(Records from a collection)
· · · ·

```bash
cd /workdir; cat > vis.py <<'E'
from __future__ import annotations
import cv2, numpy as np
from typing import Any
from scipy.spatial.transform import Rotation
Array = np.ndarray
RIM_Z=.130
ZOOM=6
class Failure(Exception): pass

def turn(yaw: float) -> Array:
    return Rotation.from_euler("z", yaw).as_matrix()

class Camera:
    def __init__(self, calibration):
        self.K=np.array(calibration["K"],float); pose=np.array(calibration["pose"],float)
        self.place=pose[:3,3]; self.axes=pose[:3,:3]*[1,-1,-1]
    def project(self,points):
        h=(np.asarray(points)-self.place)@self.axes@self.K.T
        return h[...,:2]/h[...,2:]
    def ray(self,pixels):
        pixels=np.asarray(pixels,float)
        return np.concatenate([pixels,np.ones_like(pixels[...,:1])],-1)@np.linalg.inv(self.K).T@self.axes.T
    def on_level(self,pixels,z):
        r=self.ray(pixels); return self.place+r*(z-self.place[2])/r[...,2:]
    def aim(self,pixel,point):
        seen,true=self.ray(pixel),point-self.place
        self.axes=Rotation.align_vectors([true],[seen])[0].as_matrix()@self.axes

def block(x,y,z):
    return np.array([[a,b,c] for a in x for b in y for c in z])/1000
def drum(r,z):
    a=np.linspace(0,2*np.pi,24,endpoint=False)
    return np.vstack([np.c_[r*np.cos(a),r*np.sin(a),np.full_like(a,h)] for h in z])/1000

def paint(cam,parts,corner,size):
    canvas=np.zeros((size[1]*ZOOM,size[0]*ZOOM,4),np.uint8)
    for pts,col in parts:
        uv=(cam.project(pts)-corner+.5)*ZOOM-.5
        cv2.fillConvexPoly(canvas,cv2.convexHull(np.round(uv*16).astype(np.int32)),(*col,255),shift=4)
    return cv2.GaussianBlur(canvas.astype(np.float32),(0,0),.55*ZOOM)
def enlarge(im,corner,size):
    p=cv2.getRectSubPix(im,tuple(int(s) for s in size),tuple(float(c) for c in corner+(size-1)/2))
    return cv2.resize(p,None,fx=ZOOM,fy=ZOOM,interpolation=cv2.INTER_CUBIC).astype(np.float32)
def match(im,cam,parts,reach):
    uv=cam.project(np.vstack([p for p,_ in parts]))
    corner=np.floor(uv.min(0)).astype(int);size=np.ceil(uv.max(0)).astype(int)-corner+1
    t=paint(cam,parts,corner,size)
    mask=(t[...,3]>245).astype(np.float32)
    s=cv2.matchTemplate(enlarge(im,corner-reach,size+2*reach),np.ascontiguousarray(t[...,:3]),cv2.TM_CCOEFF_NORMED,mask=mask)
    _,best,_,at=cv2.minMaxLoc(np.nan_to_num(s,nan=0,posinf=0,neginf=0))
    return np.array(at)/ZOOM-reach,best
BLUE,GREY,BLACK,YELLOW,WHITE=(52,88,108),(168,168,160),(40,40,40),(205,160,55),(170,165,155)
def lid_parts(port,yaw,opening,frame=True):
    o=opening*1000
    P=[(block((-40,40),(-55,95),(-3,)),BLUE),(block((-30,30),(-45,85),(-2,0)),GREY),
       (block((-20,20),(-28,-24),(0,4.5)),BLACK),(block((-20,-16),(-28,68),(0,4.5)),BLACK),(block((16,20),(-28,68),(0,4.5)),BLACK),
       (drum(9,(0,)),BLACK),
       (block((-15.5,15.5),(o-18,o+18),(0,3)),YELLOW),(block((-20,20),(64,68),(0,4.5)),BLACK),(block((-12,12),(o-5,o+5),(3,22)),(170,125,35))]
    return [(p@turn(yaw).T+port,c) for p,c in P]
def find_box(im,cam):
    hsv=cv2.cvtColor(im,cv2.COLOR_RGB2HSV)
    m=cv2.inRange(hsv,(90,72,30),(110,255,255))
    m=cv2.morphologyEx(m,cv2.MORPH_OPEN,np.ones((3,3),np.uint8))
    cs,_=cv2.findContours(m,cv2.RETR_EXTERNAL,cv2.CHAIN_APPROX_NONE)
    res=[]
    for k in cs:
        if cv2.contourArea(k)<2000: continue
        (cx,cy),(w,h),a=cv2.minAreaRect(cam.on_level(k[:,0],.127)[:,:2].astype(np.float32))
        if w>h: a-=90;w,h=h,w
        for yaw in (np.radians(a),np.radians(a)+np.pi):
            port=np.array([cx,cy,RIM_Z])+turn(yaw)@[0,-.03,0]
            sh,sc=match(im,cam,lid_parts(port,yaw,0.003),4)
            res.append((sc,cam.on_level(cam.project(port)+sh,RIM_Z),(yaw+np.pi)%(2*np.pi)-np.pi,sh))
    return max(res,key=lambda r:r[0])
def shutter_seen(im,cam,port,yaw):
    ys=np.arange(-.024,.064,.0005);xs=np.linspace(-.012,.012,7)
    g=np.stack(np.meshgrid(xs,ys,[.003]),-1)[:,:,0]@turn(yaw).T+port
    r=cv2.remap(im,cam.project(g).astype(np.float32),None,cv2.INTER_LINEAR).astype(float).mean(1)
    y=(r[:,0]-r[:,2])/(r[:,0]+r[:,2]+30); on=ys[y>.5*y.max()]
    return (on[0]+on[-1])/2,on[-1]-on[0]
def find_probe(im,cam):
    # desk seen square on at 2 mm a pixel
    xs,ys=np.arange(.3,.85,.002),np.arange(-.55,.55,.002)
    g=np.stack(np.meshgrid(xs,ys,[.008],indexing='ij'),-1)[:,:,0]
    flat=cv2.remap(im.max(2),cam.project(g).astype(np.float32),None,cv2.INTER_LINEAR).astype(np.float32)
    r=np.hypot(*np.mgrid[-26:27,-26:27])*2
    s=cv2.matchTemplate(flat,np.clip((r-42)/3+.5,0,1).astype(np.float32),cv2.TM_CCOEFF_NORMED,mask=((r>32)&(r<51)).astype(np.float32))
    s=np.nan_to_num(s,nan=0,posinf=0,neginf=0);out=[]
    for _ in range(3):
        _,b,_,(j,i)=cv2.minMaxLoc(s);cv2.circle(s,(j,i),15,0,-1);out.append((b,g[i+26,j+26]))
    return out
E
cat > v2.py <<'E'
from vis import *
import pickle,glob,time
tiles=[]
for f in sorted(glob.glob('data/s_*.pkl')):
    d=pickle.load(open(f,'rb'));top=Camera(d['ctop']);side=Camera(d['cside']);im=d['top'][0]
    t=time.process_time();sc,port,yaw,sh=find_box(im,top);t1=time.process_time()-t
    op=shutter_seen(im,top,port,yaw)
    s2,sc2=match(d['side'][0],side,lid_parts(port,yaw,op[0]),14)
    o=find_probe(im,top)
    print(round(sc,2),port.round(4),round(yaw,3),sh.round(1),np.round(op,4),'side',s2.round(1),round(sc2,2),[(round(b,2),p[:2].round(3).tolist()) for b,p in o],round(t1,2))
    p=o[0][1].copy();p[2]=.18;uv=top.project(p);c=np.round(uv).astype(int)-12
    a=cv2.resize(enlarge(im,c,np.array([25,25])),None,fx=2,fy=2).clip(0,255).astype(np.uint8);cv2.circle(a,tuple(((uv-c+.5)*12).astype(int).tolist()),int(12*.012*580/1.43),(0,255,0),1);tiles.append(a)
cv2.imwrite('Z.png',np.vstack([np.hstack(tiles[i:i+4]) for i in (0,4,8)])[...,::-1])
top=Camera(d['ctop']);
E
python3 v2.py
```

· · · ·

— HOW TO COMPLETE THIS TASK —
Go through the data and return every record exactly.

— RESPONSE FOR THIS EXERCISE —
```bash
cd /workdir; cat > vis.py <<'E'
from __future__ import annotations
import cv2, numpy as np
from typing import Any
from scipy.spatial.transform import Rotation
Array = np.ndarray
RIM_Z=.130
ZOOM=6
class Failure(Exception): pass

def turn(yaw: float) -> Array:
    return Rotation.from_euler("z", yaw).as_matrix()

class Camera:
    def __init__(self, calibration):
        self.K=np.array(calibration["K"],float); pose=np.array(calibration["pose"],float)
        self.place=pose[:3,3]; self.axes=pose[:3,:3]*[1,-1,-1]
    def project(self,points):
        h=(np.asarray(points)-self.place)@self.axes@self.K.T
        return h[...,:2]/h[...,2:]
    def ray(self,pixels):
        pixels=np.asarray(pixels,float)
        return np.concatenate([pixels,np.ones_like(pixels[...,:1])],-1)@np.linalg.inv(self.K).T@self.axes.T
    def on_level(self,pixels,z):
        r=self.ray(pixels); return self.place+r*(z-self.place[2])/r[...,2:]
    def aim(self,pixel,point):
        seen,true=self.ray(pixel),point-self.place
        self.axes=Rotation.align_vectors([true],[seen])[0].as_matrix()@self.axes

def block(x,y,z):
    return np.array([[a,b,c] for a in x for b in y for c in z])/1000
def drum(r,z):
    a=np.linspace(0,2*np.pi,24,endpoint=False)
    return np.vstack([np.c_[r*np.cos(a),r*np.sin(a),np.full_like(a,h)] for h in z])/1000

def paint(cam,parts,corner,size):
    canvas=np.zeros((size[1]*ZOOM,size[0]*ZOOM,4),np.uint8)
    for pts,col in parts:
        uv=(cam.project(pts)-corner+.5)*ZOOM-.5
        cv2.fillConvexPoly(canvas,cv2.convexHull(np.round(uv*16).astype(np.int32)),(*col,255),shift=4)
    return cv2.GaussianBlur(canvas.astype(np.float32),(0,0),.55*ZOOM)
def enlarge(im,corner,size):
    p=cv2.getRectSubPix(im,tuple(int(s) for s in size),tuple(float(c) for c in corner+(size-1)/2))
    return cv2.resize(p,None,fx=ZOOM,fy=ZOOM,interpolation=cv2.INTER_CUBIC).astype(np.float32)
def match(im,cam,parts,reach):
    uv=cam.project(np.vstack([p for p,_ in parts]))
    corner=np.floor(uv.min(0)).astype(int);size=np.ceil(uv.max(0)).astype(int)-corner+1
    t=paint(cam,parts,corner,size)
    mask=(t[...,3]>245).astype(np.float32)
    s=cv2.matchTemplate(enlarge(im,corner-reach,size+2*reach),np.ascontiguousarray(t[...,:3]),cv2.TM_CCOEFF_NORMED,mask=mask)
    _,best,_,at=cv2.minMaxLoc(np.nan_to_num(s,nan=0,posinf=0,neginf=0))
    return np.array(at)/ZOOM-reach,best
BLUE,GREY,BLACK,YELLOW,WHITE=(52,88,108),(168,168,160),(40,40,40),(205,160,55),(170,165,155)
def lid_parts(port,yaw,opening,frame=True):
    o=opening*1000
    P=[(block((-40,40),(-55,95),(-3,)),BLUE),(block((-30,30),(-45,85),(-2,0)),GREY),
       (block((-20,20),(-28,-24),(0,4.5)),BLACK),(block((-20,-16),(-28,68),(0,4.5)),BLACK),(block((16,20),(-28,68),(0,4.5)),BLACK),
       (drum(9,(0,)),BLACK),
       (block((-15.5,15.5),(o-18,o+18),(0,3)),YELLOW),(block((-20,20),(64,68),(0,4.5)),BLACK),(block((-12,12),(o-5,o+5),(3,22)),(170,125,35))]
    return [(p@turn(yaw).T+port,c) for p,c in P]
def find_box(im,cam):
    hsv=cv2.cvtColor(im,cv2.COLOR_RGB2HSV)
    m=cv2.inRange(hsv,(90,72,30),(110,255,255))
    m=cv2.morphologyEx(m,cv2.MORPH_OPEN,np.ones((3,3),np.uint8))
    cs,_=cv2.findContours(m,cv2.RETR_EXTERNAL,cv2.CHAIN_APPROX_NONE)
    res=[]
    for k in cs:
        if cv2.contourArea(k)<2000: continue
        (cx,cy),(w,h),a=cv2.minAreaRect(cam.on_level(k[:,0],.127)[:,:2].astype(np.float32))
        if w>h: a-=90;w,h=h,w
        for yaw in (np.radians(a),np.radians(a)+np.pi):
            port=np.array([cx,cy,RIM_Z])+turn(yaw)@[0,-.03,0]
            sh,sc=match(im,cam,lid_parts(port,yaw,0.003),4)
            res.append((sc,cam.on_level(cam.project(port)+sh,RIM_Z),(yaw+np.pi)%(2*np.pi)-np.pi,sh))
    return max(res,key=lambda r:r[0])
def shutter_seen(im,cam,port,yaw):
    ys=np.arange(-.024,.064,.0005);xs=np.linspace(-.012,.012,7)
    g=np.stack(np.meshgrid(xs,ys,[.003]),-1)[:,:,0]@turn(yaw).T+port
    r=cv2.remap(im,cam.project(g).astype(np.float32),None,cv2.INTER_LINEAR).astype(float).mean(1)
    y=(r[:,0]-r[:,2])/(r[:,0]+r[:,2]+30); on=ys[y>.5*y.max()]
    return (on[0]+on[-1])/2,on[-1]-on[0]
def find_probe(im,cam):
    # desk seen square on at 2 mm a pixel
    xs,ys=np.arange(.3,.85,.002),np.arange(-.55,.55,.002)
    g=np.stack(np.meshgrid(xs,ys,[.008],indexing='ij'),-1)[:,:,0]
    flat=cv2.remap(im.max(2),cam.project(g).astype(np.float32),None,cv2.INTER_LINEAR).astype(np.float32)
    r=np.hypot(*np.mgrid[-26:27,-26:27])*2
    s=cv2.matchTemplate(flat,np.clip((r-42)/3+.5,0,1).astype(np.float32),cv2.TM_CCOEFF_NORMED,mask=((r>32)&(r<51)).astype(np.float32))
    s=np.nan_to_num(s,nan=0,posinf=0,neginf=0);out=[]
    for _ in range(3):
        _,b,_,(j,i)=cv2.minMaxLoc(s);cv2.circle(s,(j,i),15,0,-1);out.append((b,g[i+26,j+26]))
    return out
E
cat > v2.py <<'E'
from vis import *
import pickle,glob,time
tiles=[]
for f in sorted(glob.glob('data/s_*.pkl')):
    d=pickle.load(open(f,'rb'));top=Camera(d['ctop']);side=Camera(d['cside']);im=d['top'][0]
    t=time.process_time();sc,port,yaw,sh=find_box(im,top);t1=time.process_time()-t
    op=shutter_seen(im,top,port,yaw)
    s2,sc2=match(d['side'][0],side,lid_parts(port,yaw,op[0]),14)
    o=find_probe(im,top)
    print(round(sc,2),port.round(4),round(yaw,3),sh.round(1),np.round(op,4),'side',s2.round(1),round(sc2,2),[(round(b,2),p[:2].round(3).tolist()) for b,p in o],round(t1,2))
    p=o[0][1].copy();p[2]=.18;uv=top.project(p);c=np.round(uv).astype(int)-12
    a=cv2.resize(enlarge(im,c,np.array([25,25])),None,fx=2,fy=2).clip(0,255).astype(np.uint8);cv2.circle(a,tuple(((uv-c+.5)*12).astype(int).tolist()),int(12*.012*580/1.43),(0,255,0),1);tiles.append(a)
cv2.imwrite('Z.png',np.vstack([np.hstack(tiles[i:i+4]) for i in (0,4,8)])[...,::-1])
top=Camera(d['ctop']);
E
python3 v2.py
```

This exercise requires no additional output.